Not all in a moment, he said.

He will require to grow accustomed to the sight of the upper world. And first he will see the shadows best, next the reflections of men and other objects in the water, and then the objects themselves; then he will gaze upon the light of the moon and the stars and the spangled heaven; and he will see the sky and the stars by night better than the sun or the light of the sun by day?

Certainly.

Last of he will be able to see the sun, and not mere reflections of him in the water, but he will see him in his own proper place, and not in another; and he will contemplate him as he is.

Certainly.

He will then proceed to argue that this is he who gives the season and the years, and is the guardian of all that is in the visible world, and in a certain way the cause of all things which he and his fellows have been accustomed to behold?

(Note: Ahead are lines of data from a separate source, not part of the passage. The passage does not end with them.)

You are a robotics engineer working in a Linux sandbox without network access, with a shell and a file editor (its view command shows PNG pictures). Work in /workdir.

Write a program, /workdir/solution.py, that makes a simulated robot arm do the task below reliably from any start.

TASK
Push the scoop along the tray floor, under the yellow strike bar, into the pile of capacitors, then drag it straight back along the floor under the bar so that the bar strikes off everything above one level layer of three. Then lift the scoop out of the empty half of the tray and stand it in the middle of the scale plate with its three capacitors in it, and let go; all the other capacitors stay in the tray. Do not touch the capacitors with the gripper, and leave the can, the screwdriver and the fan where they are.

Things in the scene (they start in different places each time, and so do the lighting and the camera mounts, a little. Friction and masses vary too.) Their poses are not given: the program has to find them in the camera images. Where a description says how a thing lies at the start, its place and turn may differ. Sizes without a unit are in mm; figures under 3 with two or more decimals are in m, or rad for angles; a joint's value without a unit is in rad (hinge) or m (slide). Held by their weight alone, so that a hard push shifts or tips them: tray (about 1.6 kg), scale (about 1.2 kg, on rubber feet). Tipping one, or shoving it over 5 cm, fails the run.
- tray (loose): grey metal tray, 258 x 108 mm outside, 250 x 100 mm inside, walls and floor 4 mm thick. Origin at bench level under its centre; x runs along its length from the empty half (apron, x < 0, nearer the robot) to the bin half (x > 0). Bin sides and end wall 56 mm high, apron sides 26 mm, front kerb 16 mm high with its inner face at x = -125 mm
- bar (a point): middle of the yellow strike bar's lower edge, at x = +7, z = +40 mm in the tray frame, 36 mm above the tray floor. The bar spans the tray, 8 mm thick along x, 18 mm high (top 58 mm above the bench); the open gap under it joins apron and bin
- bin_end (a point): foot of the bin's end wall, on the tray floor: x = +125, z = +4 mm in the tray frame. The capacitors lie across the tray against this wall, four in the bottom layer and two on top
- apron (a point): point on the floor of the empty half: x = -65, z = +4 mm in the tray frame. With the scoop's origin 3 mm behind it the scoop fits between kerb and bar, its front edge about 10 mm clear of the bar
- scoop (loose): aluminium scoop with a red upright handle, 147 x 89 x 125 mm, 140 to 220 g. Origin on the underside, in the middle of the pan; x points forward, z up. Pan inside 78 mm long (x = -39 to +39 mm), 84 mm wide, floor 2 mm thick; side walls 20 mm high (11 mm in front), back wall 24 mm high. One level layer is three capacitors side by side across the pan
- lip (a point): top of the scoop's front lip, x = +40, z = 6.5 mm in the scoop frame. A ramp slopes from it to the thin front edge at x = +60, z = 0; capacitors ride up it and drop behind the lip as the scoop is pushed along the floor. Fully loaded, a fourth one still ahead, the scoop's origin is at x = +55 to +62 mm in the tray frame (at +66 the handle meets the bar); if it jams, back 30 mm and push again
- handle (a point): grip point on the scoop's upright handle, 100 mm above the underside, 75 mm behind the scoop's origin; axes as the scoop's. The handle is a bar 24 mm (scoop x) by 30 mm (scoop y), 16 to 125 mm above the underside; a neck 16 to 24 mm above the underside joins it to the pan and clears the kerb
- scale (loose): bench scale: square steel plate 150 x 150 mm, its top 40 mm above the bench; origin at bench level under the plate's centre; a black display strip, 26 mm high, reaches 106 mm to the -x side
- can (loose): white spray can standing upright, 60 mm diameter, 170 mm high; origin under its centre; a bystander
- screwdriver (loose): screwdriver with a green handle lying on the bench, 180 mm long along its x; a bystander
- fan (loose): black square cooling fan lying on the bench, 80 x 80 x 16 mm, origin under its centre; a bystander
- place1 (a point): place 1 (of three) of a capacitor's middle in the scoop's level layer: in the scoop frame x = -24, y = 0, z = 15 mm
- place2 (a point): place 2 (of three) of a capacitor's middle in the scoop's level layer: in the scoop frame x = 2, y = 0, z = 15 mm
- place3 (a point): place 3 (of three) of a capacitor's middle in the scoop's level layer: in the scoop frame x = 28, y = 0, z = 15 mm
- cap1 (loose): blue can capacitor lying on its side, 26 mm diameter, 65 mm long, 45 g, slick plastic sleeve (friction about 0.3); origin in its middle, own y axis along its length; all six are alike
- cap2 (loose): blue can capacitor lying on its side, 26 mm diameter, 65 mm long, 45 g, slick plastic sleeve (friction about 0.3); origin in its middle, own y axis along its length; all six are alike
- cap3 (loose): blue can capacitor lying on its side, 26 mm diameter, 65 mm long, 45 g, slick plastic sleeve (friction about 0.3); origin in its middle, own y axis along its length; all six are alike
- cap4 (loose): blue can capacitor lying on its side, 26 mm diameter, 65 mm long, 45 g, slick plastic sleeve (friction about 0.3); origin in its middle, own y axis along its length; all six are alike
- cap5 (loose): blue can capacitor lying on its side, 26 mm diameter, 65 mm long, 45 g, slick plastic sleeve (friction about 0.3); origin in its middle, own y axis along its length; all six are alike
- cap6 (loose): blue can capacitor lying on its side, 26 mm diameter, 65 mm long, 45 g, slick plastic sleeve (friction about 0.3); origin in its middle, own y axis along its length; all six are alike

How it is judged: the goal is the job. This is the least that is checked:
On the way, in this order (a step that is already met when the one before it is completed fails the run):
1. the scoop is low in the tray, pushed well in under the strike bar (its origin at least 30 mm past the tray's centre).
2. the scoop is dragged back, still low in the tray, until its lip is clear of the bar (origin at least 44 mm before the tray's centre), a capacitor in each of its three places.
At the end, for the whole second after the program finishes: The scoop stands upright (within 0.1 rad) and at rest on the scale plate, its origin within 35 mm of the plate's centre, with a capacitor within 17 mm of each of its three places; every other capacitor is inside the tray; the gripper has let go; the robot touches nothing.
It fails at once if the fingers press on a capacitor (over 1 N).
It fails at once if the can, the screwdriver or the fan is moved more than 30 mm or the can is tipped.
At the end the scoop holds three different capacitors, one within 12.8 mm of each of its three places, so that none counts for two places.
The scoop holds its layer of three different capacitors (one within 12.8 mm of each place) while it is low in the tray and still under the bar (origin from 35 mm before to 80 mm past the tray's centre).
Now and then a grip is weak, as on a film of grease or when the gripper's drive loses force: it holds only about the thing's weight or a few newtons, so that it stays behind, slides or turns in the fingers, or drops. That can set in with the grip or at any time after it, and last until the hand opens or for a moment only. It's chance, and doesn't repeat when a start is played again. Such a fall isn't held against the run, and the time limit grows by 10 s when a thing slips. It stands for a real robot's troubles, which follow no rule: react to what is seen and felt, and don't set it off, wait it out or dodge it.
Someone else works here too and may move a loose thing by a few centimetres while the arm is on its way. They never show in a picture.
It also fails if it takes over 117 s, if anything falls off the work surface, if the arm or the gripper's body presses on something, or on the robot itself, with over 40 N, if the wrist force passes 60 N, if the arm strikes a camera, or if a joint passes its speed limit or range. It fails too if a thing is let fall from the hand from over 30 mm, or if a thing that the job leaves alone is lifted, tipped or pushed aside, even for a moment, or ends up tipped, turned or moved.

Clearly, he said, he would first see the sun and then reason about him.

And when he remembered his old habitation, and the wisdom of the den and his fellow-prisoners, do you not suppose that he would felicitate himself on the change, and pity them?

Certainly, he would.

And if they were in the habit of conferring honours among themselves on those who were quickest to observe the passing shadows and to remark which of them went before, and which followed after, and which were together; and who were therefore best able to draw conclusions as to the future, do you think that he would care for such honours and glories, or envy the possessors of them? Would he not say with Homer,

Better to be the poor servant of a poor master, and to endure anything, rather than think as they do and live after their manner?

Yes, he said, I think that he would rather suffer anything than entertain these false notions and live in this miserable manner.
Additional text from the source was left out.